Tuesday, June 14, 2016

Flowering


A friend of many years told me of her sorrow and frustration at the persistence of violence and hatred. Each new rampage makes the news for a while, she mourned, but nothing changes. We go about our lives as if nothing ever will. I had no words of comfort for her, or for myself.


Later, I posted a photo of a blood lily flowering in my garden. Scadoxus multiflorus is a tropical African native. It blooms once a year near Midsummer. Each fragile flower resembles an electric filament, flaming so brightly in sunlight that the camera cannot capture true colors. Yellowing bracts begin to curl downward even as the blossom opens. It’s tender in this area, so I pot it when it goes dormant. Such ephemeral loveliness is little to set against reckless destruction.
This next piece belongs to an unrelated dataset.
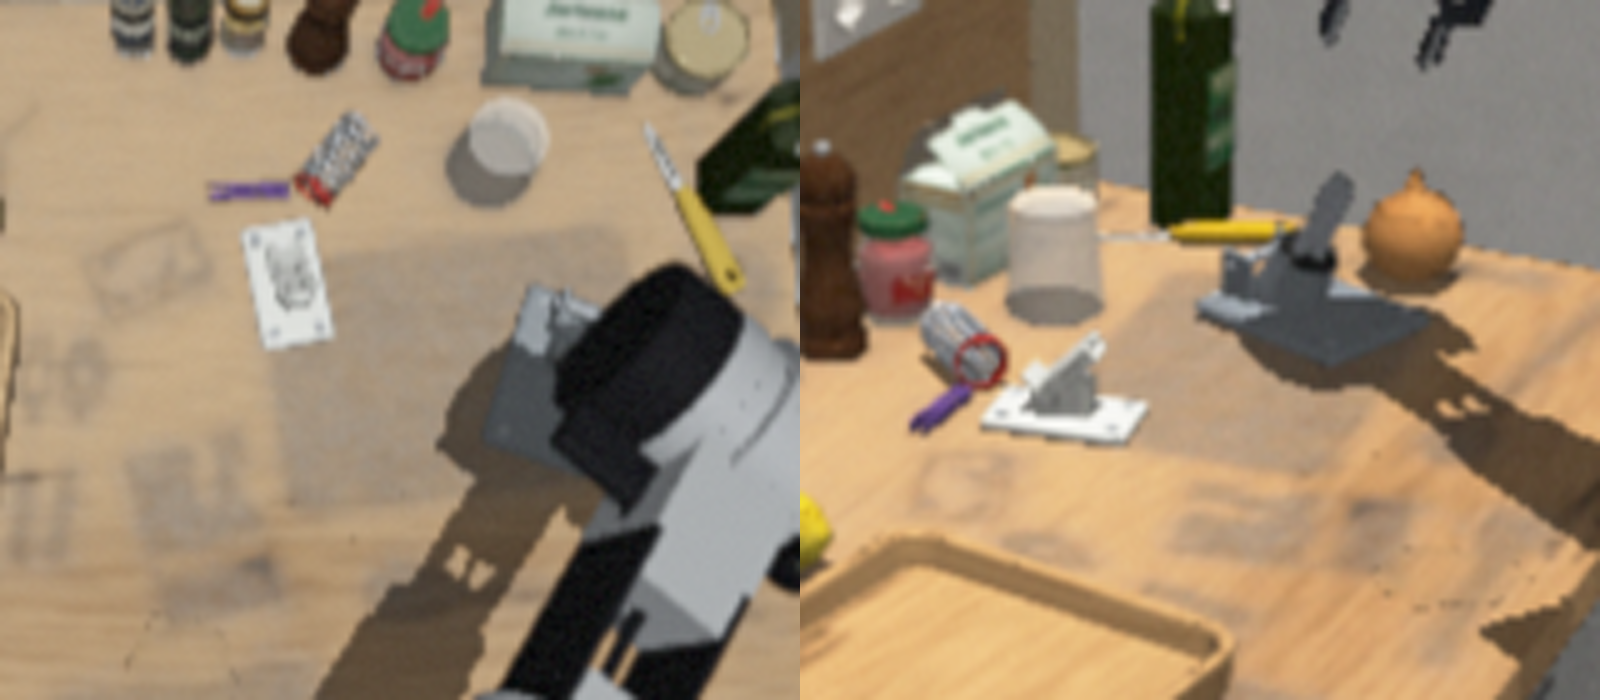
Each spring I hunt for Jack-in-the-pulpits and Mayapples, trying to capture the perfect shot. If I miss their flowering by a few days, I have to wait another year to try again. As their habitat is given over to development, they grow scarce. Over the winter I try to monitor their sleeping places for invasive species that might crowd them out. Life and beauty are threatened even in the natural world, it seems.


Some of my cousins make regular Memorial Day pilgrimages to the family grave sites, laying silk flowers before headstones. I like to add a few living potted flowers to the display. They must be removed after a few days, and so far I haven’t been able to make them look like much in a photograph. I planted grape hyacinths for my parents and grandparents. They bloom too early to impress late May visitors, but they colonize and continue to flower for years. The family tradition that began with Decoration Day is in its fourth or fifth generation now. Our descendants may or may not continue the ritual. Either way, the grape hyacinths will slip their heads up through the grass every year. 


United Plant Savers maintains a list of at-risk and to-watch plant species. I’ve planted some of the shade-loving ones in my woods. A few of them struggle. Black cohosh, bloodroot, trillium and echinacea flourish. This is what I nurture to stand against all hatred and bereavement: beauty that flowers and falls and rises again. It may be fragile, but it is all that we are.